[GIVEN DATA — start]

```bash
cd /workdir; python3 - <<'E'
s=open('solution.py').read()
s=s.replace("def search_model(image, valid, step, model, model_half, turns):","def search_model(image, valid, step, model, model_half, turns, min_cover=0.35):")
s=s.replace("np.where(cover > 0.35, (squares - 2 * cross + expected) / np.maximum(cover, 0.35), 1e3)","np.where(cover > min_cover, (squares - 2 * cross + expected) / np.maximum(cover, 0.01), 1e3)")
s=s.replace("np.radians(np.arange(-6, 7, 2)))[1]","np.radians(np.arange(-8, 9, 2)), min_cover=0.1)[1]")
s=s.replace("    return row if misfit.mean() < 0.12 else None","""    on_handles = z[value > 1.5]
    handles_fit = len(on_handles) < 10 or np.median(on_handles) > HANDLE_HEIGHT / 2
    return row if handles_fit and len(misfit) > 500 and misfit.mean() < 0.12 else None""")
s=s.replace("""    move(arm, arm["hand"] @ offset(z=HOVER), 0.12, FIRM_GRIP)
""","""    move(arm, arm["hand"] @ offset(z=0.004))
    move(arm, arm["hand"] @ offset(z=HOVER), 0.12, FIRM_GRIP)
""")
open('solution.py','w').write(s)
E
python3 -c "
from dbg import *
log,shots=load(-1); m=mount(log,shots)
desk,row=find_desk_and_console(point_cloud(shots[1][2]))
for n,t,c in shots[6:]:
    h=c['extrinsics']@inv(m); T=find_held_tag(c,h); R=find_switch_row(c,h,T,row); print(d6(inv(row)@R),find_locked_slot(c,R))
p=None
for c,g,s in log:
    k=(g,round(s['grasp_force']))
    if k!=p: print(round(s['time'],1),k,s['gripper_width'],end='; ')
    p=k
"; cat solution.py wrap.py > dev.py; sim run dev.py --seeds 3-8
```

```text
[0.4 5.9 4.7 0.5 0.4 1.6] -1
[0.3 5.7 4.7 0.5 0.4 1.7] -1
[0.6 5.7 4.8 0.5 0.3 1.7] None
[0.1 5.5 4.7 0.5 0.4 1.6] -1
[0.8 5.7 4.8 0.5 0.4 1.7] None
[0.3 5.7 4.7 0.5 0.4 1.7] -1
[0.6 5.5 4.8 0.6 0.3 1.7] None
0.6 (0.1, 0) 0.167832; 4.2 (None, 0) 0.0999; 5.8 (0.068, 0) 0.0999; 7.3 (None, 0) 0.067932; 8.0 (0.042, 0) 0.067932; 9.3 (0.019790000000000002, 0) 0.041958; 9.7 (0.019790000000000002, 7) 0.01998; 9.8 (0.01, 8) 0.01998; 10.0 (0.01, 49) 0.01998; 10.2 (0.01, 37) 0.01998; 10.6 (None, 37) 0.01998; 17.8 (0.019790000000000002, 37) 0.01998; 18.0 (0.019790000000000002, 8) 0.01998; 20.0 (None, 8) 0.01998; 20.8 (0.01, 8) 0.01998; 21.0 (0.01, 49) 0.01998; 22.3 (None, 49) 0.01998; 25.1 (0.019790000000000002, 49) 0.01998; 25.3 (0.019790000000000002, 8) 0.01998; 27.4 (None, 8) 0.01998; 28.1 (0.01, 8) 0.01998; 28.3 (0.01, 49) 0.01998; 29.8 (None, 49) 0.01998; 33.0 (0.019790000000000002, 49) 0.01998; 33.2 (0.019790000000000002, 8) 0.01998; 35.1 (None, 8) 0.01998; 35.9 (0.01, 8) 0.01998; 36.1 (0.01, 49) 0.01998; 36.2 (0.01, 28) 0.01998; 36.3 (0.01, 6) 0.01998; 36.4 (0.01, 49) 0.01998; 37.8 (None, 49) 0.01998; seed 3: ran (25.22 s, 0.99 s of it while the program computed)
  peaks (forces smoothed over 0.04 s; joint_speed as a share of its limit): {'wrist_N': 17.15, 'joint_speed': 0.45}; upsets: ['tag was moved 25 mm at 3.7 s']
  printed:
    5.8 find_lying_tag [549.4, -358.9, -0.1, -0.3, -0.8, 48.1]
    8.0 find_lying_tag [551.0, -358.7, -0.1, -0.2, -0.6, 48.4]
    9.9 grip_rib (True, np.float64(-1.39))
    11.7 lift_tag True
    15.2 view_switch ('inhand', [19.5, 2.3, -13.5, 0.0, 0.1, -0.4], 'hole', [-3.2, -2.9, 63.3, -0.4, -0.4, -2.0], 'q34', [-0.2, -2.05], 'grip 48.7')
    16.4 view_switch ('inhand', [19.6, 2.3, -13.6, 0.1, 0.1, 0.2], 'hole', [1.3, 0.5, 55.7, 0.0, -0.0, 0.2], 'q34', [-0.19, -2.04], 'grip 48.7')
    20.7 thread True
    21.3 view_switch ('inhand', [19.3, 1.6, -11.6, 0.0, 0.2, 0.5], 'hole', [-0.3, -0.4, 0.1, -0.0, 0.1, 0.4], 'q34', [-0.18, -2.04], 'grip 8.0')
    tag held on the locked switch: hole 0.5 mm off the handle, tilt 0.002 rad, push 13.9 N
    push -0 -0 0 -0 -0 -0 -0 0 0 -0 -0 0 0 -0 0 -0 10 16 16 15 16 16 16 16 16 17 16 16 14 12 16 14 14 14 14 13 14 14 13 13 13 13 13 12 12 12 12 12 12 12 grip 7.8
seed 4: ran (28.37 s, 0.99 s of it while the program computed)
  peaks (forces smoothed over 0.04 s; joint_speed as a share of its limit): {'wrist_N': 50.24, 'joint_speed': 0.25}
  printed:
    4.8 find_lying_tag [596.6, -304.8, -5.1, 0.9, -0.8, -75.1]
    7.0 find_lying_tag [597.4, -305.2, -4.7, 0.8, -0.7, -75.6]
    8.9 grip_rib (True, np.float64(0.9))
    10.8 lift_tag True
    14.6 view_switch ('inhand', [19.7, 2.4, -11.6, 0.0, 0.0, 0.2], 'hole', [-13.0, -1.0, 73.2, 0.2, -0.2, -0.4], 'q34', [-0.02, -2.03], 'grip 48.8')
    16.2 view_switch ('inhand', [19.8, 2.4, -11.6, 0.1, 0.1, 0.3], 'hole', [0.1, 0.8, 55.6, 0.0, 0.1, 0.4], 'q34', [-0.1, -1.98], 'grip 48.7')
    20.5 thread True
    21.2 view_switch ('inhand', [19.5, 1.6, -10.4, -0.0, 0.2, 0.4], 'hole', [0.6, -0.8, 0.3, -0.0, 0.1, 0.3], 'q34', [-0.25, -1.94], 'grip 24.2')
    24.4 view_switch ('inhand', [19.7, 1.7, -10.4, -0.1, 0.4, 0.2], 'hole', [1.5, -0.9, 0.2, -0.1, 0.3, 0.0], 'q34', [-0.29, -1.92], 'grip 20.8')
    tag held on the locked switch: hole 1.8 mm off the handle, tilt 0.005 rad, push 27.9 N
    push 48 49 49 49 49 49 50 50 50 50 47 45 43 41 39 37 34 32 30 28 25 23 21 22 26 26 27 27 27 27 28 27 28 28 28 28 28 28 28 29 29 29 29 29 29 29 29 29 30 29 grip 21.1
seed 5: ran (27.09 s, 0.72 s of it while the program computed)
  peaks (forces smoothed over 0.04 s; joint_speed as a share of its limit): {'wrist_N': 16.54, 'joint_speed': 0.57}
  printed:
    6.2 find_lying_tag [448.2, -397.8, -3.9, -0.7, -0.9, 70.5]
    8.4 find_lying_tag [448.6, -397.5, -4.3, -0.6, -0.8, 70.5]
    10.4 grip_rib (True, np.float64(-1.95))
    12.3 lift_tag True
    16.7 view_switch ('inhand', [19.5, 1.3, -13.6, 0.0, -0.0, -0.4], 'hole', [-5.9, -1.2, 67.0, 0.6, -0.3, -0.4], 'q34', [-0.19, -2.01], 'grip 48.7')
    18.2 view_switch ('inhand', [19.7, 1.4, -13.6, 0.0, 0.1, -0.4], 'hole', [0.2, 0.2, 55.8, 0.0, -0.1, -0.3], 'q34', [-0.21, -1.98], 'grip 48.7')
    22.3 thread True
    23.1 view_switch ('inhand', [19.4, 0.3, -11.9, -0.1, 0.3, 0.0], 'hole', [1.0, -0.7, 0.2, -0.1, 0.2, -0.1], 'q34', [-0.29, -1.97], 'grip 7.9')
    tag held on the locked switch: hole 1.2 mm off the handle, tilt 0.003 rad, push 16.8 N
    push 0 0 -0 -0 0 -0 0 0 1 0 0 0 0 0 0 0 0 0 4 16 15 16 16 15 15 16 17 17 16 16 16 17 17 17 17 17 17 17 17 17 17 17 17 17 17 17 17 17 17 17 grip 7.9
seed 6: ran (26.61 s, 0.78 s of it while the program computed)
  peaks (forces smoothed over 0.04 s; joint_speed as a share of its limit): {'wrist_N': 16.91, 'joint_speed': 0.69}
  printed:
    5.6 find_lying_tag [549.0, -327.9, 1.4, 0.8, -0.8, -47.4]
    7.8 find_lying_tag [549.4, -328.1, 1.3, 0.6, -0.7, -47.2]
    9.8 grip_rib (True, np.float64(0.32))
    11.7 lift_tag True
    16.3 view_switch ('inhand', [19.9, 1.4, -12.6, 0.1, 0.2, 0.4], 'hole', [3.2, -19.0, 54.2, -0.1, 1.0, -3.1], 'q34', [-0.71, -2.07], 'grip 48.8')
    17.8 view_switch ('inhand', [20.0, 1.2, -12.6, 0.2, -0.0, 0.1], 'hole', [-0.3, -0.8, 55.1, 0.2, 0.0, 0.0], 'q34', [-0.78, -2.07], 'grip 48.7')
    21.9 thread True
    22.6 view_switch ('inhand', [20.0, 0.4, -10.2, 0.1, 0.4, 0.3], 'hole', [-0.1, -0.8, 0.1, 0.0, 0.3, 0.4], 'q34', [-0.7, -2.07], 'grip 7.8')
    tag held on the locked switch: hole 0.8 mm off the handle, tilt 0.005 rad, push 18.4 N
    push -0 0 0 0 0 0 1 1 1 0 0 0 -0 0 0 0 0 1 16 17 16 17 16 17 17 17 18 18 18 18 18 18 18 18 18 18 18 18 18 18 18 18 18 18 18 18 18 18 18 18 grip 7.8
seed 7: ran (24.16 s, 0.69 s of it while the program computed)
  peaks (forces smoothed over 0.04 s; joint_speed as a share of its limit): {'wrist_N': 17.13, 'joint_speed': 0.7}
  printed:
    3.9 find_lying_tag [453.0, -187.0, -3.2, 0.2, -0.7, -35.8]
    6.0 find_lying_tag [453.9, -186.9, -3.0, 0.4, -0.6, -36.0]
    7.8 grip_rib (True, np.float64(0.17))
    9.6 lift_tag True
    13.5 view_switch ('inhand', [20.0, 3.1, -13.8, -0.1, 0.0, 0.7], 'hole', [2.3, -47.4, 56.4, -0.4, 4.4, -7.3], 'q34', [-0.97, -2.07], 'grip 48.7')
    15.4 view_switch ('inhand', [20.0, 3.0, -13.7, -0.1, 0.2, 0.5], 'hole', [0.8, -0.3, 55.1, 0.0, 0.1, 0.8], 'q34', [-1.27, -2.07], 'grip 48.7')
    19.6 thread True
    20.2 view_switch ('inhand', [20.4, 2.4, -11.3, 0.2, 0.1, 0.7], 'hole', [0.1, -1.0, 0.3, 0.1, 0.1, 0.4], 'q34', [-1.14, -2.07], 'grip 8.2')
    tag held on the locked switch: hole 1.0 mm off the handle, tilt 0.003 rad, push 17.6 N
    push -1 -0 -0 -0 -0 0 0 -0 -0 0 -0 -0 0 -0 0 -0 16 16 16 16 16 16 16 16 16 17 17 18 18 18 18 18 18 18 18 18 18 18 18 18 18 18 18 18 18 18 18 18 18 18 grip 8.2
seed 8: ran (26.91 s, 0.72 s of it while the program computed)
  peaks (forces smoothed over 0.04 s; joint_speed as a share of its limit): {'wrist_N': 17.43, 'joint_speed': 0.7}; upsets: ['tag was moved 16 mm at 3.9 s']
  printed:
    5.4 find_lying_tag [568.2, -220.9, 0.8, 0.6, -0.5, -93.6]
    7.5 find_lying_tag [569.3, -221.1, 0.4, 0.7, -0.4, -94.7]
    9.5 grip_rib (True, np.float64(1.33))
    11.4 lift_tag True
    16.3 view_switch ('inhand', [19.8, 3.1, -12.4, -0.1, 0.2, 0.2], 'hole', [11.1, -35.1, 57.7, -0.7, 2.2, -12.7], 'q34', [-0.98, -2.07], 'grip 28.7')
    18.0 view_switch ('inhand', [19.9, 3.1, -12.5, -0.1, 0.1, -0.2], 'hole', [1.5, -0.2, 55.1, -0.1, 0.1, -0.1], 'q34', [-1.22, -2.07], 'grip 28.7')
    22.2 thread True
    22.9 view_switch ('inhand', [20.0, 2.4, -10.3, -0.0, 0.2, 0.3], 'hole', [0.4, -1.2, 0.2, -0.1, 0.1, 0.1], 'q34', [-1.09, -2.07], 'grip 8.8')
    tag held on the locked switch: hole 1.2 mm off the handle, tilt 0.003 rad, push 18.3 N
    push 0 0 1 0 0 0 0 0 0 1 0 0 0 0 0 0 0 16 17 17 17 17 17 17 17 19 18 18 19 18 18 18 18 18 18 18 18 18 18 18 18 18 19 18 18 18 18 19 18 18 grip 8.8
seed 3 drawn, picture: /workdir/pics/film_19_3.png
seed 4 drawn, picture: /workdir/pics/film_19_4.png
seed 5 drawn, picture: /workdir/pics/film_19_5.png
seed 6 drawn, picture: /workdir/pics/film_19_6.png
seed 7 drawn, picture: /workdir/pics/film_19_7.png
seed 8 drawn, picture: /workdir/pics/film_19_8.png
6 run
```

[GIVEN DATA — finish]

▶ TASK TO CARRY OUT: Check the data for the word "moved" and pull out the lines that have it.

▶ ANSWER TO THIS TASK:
  peaks (forces smoothed over 0.04 s; joint_speed as a share of its limit): {'wrist_N': 17.15, 'joint_speed': 0.45}; upsets: ['tag was moved 25 mm at 3.7 s']
  peaks (forces smoothed over 0.04 s; joint_speed as a share of its limit): {'wrist_N': 17.43, 'joint_speed': 0.7}; upsets: ['tag was moved 16 mm at 3.9 s']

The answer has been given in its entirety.